Thinking about tax share

Kevin Drum posts this showing tax share by income in 1979 vs 2007.



This purports to show that:
1) Our tax system is not progressive (i.e. the rich don't pay outsized tax rates)
2) Tax rates on the rich have declined.

The biggest differences between this graph and graphs favored by the right:
1) "Average" is probably a very misleading way to present a comparison.
2) This graph includes state/local taxes.
3) This graph includes payroll taxes (Medicare, Social Security)


Thinking about "Average" tax share

It's not clear what "average" mean here. I'm presuming it's the simple mathematical average: tax rate = sum(all taxes) / sum(all income)
If that's the case, then it's a highly misleading way to try and show the progressiveness of a tax system. The average almost by definition cannot show the progressiveness of a distribution.
Consider the most progressive tax system imaginable:
Top 1%: 50% of income, 100% of all taxes, with 30% effective tax rate.
Other 99%: 50% of income, 0% of taxes, (0% effective tax rate)

This is the most progressive tax system imaginable. So what would EPI's numbers look like?
Top 1%: 30% tax rate
Average: 15% tax rate

That is, in the most progressive tax system possible, comparing the average to the top results in numbers that don't look that progressive! So hat's off to EPI for loading the statistical dice.

State and Local taxes

There's not much to say here. The EPI is right- when talking about tax share, we should almost certainly include local data. To be fair, the policy debate is about Federal tax policy, but the larger ideological debate is really what matters.

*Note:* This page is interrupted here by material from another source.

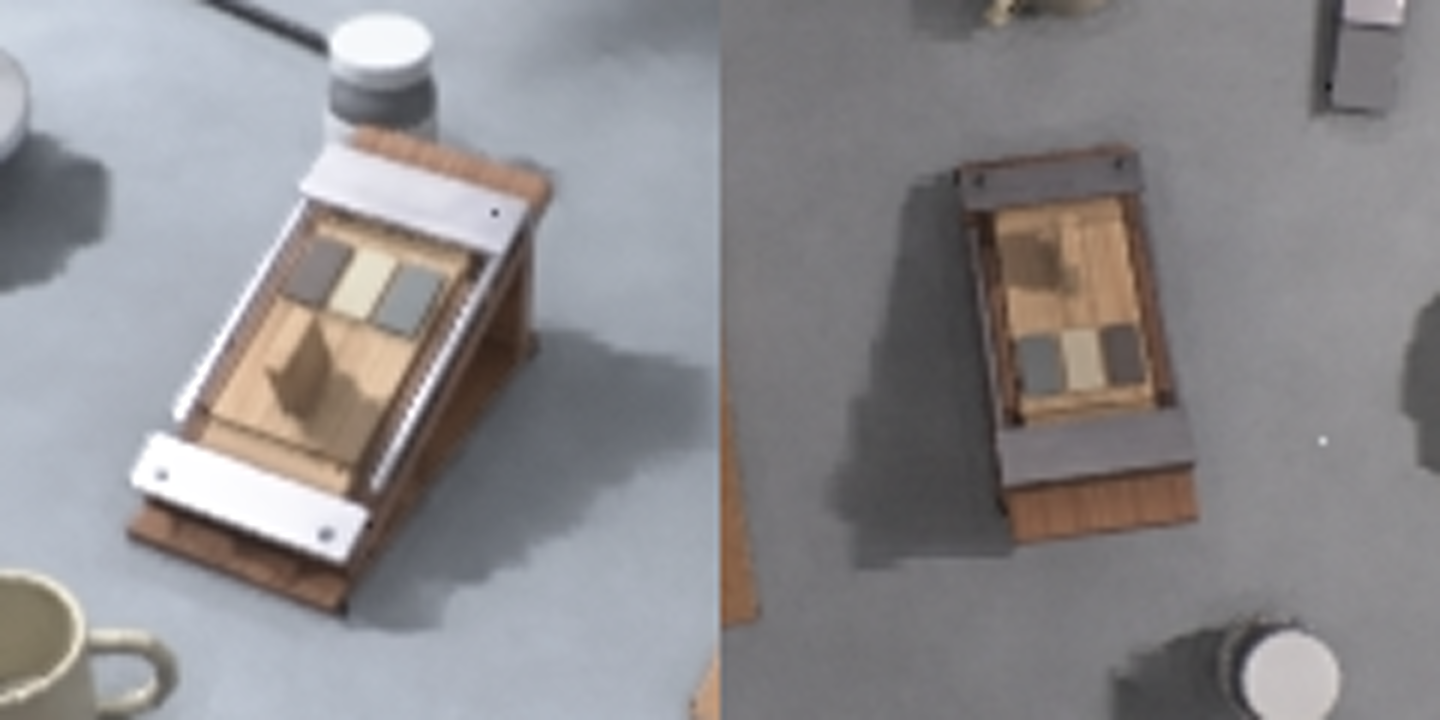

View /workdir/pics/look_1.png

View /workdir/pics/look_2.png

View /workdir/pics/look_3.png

Payroll Taxes - what is a tax?

This is the most conceptually challenging area, and there's no clear answer. The problem is, taxes aren't as simple as adding up what you pay. Why is that? Consider the following thought experiments:

Imagine a world with a flat tax, everyone pays a fixed percent of income (10%). This is neither a progressive, nor regressive system. Now imagine that the government imposes a $5000 poll tax, the most regressive of taxes. But, in a sop to those on the left, it also creates a new "entitlement" which grants every taxpayer exactly $5000.

Under this scenario, every taxpayer is exactly as well off. This scenario may sound crazy, but a) governments do this sort of thing all the time and b) it has big implications for measuring tax share. Under the most naive accounting (EPI's methodology by the way), the system has become much more regressive, since the $5000 poll tax counts as a tax, but the $5000 entitlement is govt spending and not accounted for. But of course, the net effect of this change is nothing! Every taxpayer is exactly as well off as before, but yet the tax system (as measured by EPI) has become more regressive.

This is of course a contrived example. But it happens all the time. For instance, the gov't has raised taxes on everyone to pay for Medicaid, but then turned around and given some (low-income) taxpayers a huge medical benefit worth thousands of dollars. This is largely the same as the example above, except instead of $5000 in cash, the gov't has given (some) taxpayers an in-kind benefit worth $5000. There must be some adjustment for this in the tax share, otherwise tax share gets totally distorted by in-kind and non-tax benefits.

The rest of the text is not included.